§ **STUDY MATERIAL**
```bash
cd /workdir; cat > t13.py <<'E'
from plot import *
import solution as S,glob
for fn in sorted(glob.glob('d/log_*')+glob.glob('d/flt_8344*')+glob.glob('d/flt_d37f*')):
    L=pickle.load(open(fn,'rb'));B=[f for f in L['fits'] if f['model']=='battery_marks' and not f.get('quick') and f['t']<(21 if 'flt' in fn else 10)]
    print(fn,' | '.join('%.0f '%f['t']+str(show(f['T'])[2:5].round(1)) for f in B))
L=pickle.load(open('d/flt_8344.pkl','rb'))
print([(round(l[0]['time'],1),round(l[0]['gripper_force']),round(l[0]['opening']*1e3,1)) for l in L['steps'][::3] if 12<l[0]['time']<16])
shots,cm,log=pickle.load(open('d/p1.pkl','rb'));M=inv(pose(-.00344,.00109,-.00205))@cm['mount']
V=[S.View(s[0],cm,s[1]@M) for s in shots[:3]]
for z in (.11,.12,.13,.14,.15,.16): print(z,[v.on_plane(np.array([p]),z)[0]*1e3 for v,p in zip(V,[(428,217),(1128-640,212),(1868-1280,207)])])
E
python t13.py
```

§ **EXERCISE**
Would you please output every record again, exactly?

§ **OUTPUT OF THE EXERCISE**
```bash
cd /workdir; cat > t13.py <<'E'
from plot import *
import solution as S,glob
for fn in sorted(glob.glob('d/log_*')+glob.glob('d/flt_8344*')+glob.glob('d/flt_d37f*')):
    L=pickle.load(open(fn,'rb'));B=[f for f in L['fits'] if f['model']=='battery_marks' and not f.get('quick') and f['t']<(21 if 'flt' in fn else 10)]
    print(fn,' | '.join('%.0f '%f['t']+str(show(f['T'])[2:5].round(1)) for f in B))
L=pickle.load(open('d/flt_8344.pkl','rb'))
print([(round(l[0]['time'],1),round(l[0]['gripper_force']),round(l[0]['opening']*1e3,1)) for l in L['steps'][::3] if 12<l[0]['time']<16])
shots,cm,log=pickle.load(open('d/p1.pkl','rb'));M=inv(pose(-.00344,.00109,-.00205))@cm['mount']
V=[S.View(s[0],cm,s[1]@M) for s in shots[:3]]
for z in (.11,.12,.13,.14,.15,.16): print(z,[v.on_plane(np.array([p]),z)[0]*1e3 for v,p in zip(V,[(428,217),(1128-640,212),(1868-1280,207)])])
E
python t13.py
```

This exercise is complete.